あまりにも音楽が違いすぎるのかもしれません。
音楽評論家の受けは断然美奈子でした。
「ひこうき雲」で書きましたが、ユーミンは当時の女性シンガーのローラ・ニーロやキャロル・キングの影響を受けていないか、表に出していません。
吉田美奈子5
吉田美奈子は「扉の冬」を聴くとかなりローラニーロの影響を受けているように思います。
しかしどちらのアルバムも日本的です。
当時はユーミンや大貫妙子をよく聞いていましたが、歌のうまさでは断然美奈子です。
「扉の冬」は全曲吉田美奈子ですがセカンドアルバム「MINAKO」はユーミン、大瀧詠一、細野晴臣、佐藤博などの曲も入っています。
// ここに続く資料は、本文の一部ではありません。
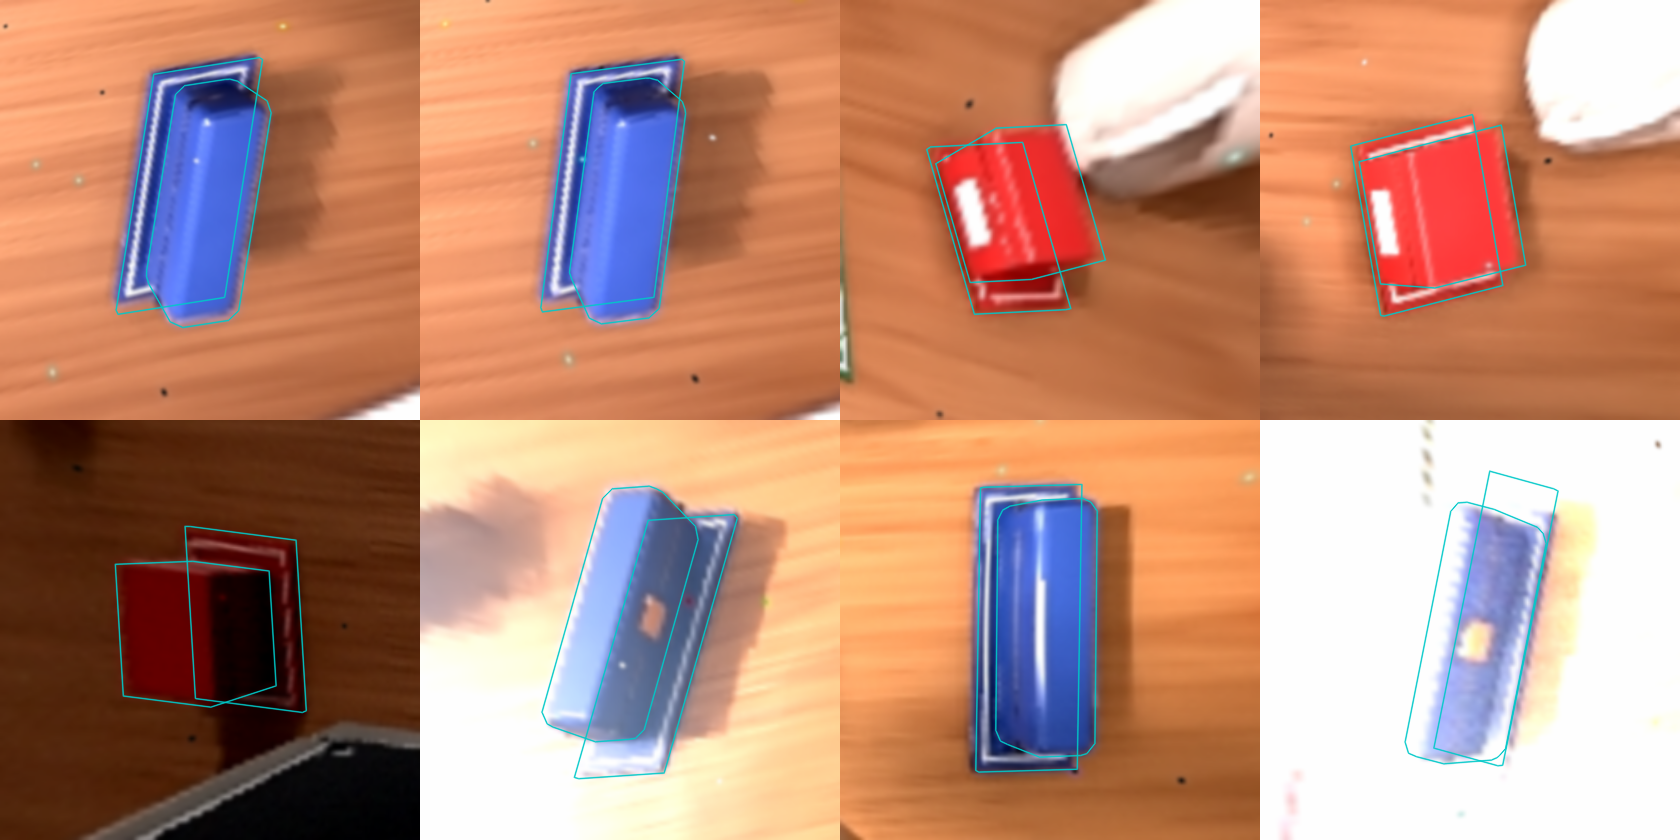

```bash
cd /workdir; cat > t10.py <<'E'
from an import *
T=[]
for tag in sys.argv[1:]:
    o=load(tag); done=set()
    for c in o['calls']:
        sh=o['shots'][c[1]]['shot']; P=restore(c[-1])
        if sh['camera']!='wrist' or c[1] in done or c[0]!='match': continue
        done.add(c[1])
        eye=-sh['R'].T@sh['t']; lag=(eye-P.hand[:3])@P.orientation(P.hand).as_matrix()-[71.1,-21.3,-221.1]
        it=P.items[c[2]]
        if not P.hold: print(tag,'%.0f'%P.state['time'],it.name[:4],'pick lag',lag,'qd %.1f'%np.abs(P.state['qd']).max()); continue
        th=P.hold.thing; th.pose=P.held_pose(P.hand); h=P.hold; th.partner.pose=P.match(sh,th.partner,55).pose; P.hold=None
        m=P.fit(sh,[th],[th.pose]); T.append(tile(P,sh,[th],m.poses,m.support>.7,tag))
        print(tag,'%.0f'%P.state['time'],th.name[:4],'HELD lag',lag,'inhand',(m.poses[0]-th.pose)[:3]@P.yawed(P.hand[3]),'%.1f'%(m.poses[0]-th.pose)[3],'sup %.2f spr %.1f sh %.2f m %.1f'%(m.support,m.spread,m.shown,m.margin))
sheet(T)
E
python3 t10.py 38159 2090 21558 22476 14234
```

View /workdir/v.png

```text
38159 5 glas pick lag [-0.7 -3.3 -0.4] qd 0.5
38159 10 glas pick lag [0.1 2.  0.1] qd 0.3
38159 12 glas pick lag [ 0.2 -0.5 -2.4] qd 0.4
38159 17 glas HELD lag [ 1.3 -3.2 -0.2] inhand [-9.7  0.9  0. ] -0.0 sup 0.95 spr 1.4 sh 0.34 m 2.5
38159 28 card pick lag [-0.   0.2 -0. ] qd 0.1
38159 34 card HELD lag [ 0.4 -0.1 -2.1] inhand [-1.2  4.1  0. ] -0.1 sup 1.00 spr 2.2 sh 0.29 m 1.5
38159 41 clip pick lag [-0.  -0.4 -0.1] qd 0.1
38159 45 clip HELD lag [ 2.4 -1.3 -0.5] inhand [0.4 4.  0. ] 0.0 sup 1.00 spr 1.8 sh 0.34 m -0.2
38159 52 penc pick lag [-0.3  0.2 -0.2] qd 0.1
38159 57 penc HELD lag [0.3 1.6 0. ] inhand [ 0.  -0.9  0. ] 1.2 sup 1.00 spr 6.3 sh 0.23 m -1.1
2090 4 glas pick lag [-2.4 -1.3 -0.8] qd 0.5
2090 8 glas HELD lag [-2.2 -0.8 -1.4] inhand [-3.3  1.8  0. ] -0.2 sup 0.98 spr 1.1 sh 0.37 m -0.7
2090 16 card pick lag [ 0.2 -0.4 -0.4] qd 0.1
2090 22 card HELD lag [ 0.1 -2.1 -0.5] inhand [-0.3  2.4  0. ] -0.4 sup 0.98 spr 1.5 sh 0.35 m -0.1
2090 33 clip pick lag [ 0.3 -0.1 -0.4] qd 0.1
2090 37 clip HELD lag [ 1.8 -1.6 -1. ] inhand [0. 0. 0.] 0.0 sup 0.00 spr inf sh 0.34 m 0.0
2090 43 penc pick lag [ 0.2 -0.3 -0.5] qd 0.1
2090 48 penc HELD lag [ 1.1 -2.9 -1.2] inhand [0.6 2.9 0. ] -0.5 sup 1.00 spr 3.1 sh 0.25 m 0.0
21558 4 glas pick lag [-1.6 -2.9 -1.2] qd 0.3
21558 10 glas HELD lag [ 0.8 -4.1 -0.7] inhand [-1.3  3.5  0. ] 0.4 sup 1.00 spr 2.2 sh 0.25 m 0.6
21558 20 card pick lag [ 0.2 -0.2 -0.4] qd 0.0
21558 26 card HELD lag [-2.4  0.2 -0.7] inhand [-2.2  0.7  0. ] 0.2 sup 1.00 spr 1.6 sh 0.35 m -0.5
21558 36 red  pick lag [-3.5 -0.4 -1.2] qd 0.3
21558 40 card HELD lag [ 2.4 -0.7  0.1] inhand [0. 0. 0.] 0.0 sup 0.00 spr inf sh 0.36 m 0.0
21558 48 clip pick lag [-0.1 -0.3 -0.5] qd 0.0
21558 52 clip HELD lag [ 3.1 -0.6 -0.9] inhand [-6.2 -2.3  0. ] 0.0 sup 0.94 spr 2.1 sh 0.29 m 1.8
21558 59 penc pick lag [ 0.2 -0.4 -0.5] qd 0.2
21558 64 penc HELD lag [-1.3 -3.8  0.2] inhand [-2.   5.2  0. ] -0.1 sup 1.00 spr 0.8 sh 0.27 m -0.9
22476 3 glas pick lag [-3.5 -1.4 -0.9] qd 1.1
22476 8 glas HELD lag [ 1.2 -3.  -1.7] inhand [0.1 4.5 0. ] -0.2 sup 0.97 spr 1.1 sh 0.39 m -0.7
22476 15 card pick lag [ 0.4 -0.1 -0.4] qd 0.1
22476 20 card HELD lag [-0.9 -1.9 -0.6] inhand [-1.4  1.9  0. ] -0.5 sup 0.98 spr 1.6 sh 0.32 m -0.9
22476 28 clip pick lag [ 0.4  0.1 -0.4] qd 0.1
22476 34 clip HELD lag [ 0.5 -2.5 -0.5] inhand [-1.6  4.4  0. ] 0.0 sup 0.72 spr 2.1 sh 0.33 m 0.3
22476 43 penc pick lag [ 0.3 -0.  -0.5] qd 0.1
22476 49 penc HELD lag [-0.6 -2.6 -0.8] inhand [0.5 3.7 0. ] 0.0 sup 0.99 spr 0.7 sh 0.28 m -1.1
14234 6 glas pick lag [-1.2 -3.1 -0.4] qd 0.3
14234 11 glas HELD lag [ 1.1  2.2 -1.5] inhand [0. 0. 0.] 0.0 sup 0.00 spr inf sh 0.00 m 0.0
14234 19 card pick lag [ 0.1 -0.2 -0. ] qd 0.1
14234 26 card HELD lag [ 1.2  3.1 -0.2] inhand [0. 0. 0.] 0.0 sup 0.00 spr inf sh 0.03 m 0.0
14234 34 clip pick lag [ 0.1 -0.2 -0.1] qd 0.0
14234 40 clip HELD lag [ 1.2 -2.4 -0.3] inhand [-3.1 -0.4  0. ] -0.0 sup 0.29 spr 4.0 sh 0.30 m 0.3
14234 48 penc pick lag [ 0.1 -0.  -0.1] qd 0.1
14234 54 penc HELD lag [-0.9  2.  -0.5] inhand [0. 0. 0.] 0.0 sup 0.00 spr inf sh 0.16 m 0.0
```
私が完全にトリコになったのはサードアルバム「フラッパー」です。
吉田美奈子3
A面1曲目「愛は彼方」でノックアウトです。
イントロは「時の中へ」みたいな曲を想像しましたが、突き抜けて違う次元に飛び出します。
最高です。
2曲目は矢野顕子の「かたおもい」です。
自分の曲にしています。
すごい曲です。アレンジもすごい。
3曲目「朝は君に」は佐藤博の曲です。
この曲も最高です。
こんなに密度が高くて良いのか心配していたら「ケッペキにいさん」です。
吉田美奈子4
大瀧詠一の「シャックリ・ママさん」のアンサーソングですね。
素晴らしい。
最後の曲は「ラムはお好き?」です。
細野晴臣らしい曲ですね。
完璧に美奈子の曲です。
A面だけでクタクタです。
完全に美奈子に脱帽です。
B面1曲目はモコ・ビーバー・オリーブ(古すぎ)のオリーブことシリア・ポールの「夢で逢えたら」です。
やっぱりこの曲は美奈子です。
大滝詠一は曲作りがうまい。
吉田美奈子7
2曲目は「チョッカイ」めちゃくちゃ黒っぽくて最高です。
3曲目はピアノの弾き語りで名曲「忘れかけてた季節へ」です。
ローラニーロと並びました。
涙が出ます。
美奈子しか歌えません。
4曲目は山下達郎の「ラスト・ステップ」です。
まるで美奈子のための曲です。
なかなか良い曲を作るね達郎。
吉田美奈子8
続いて最後の曲「永遠に」も達郎の曲です。
美奈子と達郎は合いますね。
このアルバムは吉田美奈子の全てが詰まった素晴らしいアルバムです。
個人的な意見ですが日本のアーティストのアルバムのベストに入れたいと思います。